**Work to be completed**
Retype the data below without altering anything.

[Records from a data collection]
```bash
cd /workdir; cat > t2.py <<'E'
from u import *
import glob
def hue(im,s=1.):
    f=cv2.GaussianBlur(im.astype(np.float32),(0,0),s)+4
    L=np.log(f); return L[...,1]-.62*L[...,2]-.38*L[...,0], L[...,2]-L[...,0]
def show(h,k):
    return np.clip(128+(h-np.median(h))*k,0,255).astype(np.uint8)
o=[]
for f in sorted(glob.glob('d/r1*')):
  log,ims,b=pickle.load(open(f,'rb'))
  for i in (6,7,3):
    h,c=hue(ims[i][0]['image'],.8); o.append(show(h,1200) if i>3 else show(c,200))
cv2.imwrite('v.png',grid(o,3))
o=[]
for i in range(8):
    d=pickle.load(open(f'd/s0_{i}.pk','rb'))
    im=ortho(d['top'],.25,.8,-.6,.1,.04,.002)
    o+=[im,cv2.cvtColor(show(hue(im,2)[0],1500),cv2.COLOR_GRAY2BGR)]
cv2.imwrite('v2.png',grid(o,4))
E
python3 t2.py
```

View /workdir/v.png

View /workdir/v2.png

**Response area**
```bash
cd /workdir; cat > t2.py <<'E'
from u import *
import glob
def hue(im,s=1.):
    f=cv2.GaussianBlur(im.astype(np.float32),(0,0),s)+4
    L=np.log(f); return L[...,1]-.62*L[...,2]-.38*L[...,0], L[...,2]-L[...,0]
def show(h,k):
    return np.clip(128+(h-np.median(h))*k,0,255).astype(np.uint8)
o=[]
for f in sorted(glob.glob('d/r1*')):
  log,ims,b=pickle.load(open(f,'rb'))
  for i in (6,7,3):
    h,c=hue(ims[i][0]['image'],.8); o.append(show(h,1200) if i>3 else show(c,200))
cv2.imwrite('v.png',grid(o,3))
o=[]
for i in range(8):
    d=pickle.load(open(f'd/s0_{i}.pk','rb'))
    im=ortho(d['top'],.25,.8,-.6,.1,.04,.002)
    o+=[im,cv2.cvtColor(show(hue(im,2)[0],1500),cv2.COLOR_GRAY2BGR)]
cv2.imwrite('v2.png',grid(o,4))
E
python3 t2.py
```

View /workdir/v.png

View /workdir/v2.png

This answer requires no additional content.